DeFi protocol Conic Finance suffered an exploit today by a hacker who managed to make off with 1700 ether (over $3.2 million), according to security analysts at BlockSec. Conic is a DeFi protocol designed to allocate funds across the Curve decentralized exchange using the liquidity pools it operates.
The unidentified attacker exploited a reentrancy vulnerability, which subsequently allowed the manipulation of a faulty price oracle that Conic relied on. This enabled them to drain funds, said Matthew Jiang, the director of security services at BlockSec, in an interview with The Block.
Such an attack leverages the ability to repeatedly call a function within a single transaction before the initial function call completes. This mechanism lets the attacker withdraw more funds than they’re entitled to.

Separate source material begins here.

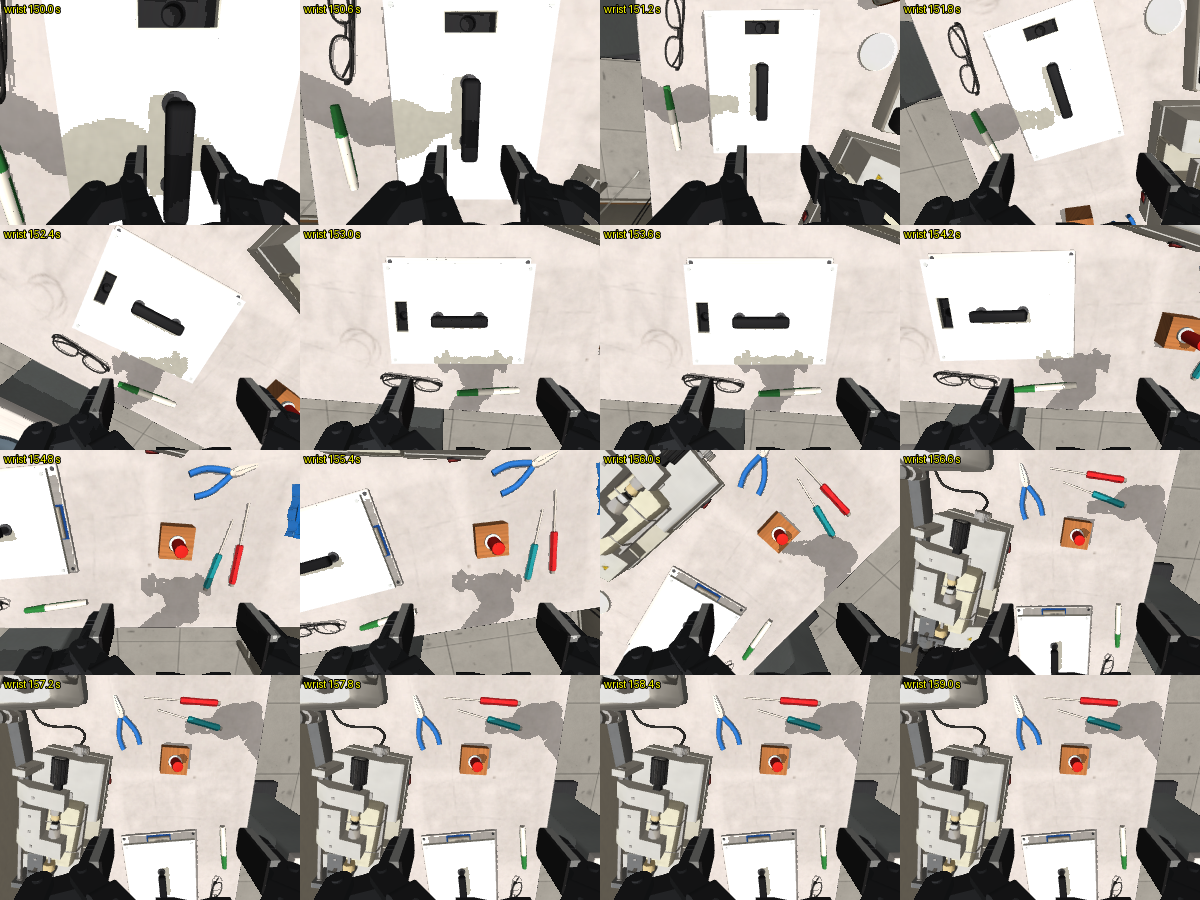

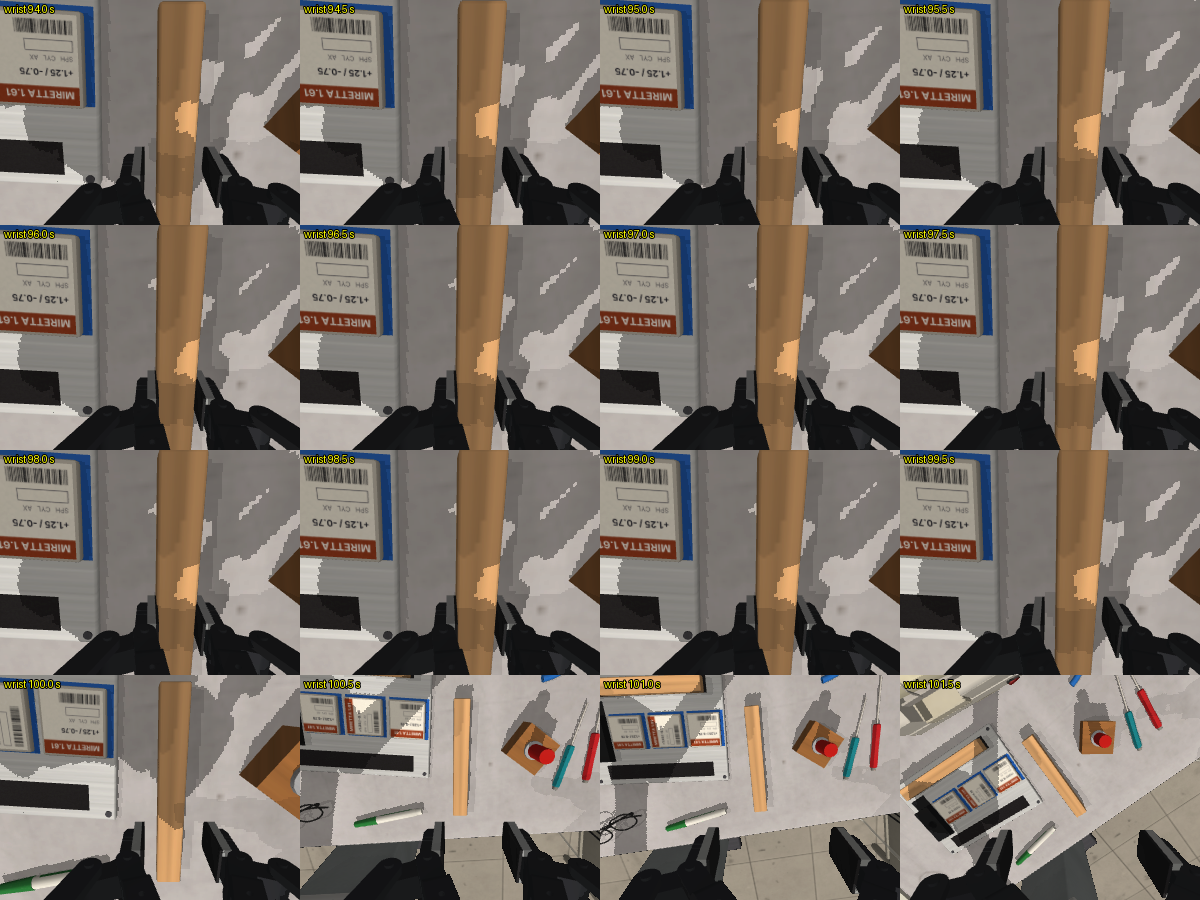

In the incident around 6:35 am ET today, the hacker executed a flash loan, borrowing 20,000 staked ether, as evidenced by on-chain data. These funds were routed to Conic so its price oracle, which is sourced from a third-party “read-only” smart contract, could be tampered with — facilitating the reentrancy attack — BlockSec explained. “The flash-loaned stETH was utilized to amplify the profit,” Jiang said.
Keeping its community informed, Conic announced in a Twitter post that the team was “investigating an exploit involving the ETH Omnipool” and promised to share further updates.
After what appears to be a second attack, Curve Finance urged users to remove all funds from Conic Finance Friday afternoon. Conic later shut down all deposits across omnipools.
"Users are still able to withdraw," Conic Finance wrote on Twitter. "We are assessing the situation and will provide updates as soon as we have them."
(Updates with tweet from Curve Finance, additional comment from Conic.)